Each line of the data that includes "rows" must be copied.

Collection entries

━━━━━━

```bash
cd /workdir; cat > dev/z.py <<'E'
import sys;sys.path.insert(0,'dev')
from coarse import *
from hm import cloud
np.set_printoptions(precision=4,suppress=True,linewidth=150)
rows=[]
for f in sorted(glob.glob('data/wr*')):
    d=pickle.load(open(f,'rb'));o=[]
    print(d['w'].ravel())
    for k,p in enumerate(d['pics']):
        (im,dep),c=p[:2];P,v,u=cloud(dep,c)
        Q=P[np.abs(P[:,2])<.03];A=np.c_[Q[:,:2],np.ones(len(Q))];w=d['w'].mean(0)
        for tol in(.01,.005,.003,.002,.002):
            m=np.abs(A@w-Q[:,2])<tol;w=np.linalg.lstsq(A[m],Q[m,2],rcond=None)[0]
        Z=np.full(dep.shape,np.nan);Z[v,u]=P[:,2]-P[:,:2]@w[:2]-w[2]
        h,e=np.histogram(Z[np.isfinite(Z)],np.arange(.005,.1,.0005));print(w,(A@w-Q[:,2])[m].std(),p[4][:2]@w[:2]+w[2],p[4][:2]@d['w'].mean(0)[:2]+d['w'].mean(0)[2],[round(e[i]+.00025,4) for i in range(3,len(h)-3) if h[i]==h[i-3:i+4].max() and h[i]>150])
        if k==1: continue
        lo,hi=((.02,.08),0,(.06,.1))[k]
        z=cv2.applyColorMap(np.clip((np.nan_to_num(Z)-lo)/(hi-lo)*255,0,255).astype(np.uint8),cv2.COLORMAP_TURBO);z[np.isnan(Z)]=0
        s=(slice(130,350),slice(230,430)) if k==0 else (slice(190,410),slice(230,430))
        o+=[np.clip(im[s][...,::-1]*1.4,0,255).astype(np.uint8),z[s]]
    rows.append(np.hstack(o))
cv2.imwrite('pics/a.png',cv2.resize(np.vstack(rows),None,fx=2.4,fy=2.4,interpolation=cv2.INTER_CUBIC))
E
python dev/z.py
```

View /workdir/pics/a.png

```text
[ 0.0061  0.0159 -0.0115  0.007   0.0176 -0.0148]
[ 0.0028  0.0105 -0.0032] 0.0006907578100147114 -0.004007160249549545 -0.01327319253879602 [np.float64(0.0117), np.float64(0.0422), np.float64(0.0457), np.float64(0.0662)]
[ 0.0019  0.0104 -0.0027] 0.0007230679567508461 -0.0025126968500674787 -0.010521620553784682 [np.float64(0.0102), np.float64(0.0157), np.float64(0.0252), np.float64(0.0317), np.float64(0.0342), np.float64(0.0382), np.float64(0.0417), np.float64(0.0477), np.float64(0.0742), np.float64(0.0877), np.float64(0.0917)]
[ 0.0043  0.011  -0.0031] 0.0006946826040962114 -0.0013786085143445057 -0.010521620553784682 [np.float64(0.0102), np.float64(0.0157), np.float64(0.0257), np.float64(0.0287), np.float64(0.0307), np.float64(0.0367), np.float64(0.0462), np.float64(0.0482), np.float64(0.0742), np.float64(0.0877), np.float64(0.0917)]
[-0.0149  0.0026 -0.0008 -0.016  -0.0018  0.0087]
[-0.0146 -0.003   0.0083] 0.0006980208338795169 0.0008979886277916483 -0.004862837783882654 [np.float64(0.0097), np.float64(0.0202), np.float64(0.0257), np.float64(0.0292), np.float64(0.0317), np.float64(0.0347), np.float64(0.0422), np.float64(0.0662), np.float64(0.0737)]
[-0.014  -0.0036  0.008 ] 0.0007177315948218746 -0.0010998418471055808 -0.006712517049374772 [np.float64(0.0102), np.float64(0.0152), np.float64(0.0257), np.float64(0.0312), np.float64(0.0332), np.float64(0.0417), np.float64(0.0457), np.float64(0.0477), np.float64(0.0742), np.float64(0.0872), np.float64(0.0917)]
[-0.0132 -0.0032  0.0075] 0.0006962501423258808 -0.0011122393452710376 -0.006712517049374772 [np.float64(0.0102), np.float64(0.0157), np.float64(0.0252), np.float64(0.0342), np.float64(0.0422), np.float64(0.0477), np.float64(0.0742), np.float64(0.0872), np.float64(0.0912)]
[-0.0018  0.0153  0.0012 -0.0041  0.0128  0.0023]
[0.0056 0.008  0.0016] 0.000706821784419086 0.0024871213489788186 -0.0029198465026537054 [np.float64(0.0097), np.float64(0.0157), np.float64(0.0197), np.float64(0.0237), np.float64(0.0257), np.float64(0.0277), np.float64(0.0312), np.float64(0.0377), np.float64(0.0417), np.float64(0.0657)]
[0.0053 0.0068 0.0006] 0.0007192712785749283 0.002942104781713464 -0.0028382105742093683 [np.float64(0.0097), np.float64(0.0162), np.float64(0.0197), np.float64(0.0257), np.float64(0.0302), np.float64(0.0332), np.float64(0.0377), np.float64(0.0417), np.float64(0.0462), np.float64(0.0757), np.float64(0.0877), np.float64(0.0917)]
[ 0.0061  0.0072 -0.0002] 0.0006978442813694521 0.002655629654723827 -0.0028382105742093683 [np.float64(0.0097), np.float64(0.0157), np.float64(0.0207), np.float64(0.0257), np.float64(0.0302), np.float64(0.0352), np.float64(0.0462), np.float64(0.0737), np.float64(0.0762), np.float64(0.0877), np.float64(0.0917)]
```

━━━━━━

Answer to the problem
rows=[]
    rows.append(np.hstack(o))
cv2.imwrite('pics/a.png',cv2.resize(np.vstack(rows),None,fx=2.4,fy=2.4,interpolation=cv2.INTER_CUBIC))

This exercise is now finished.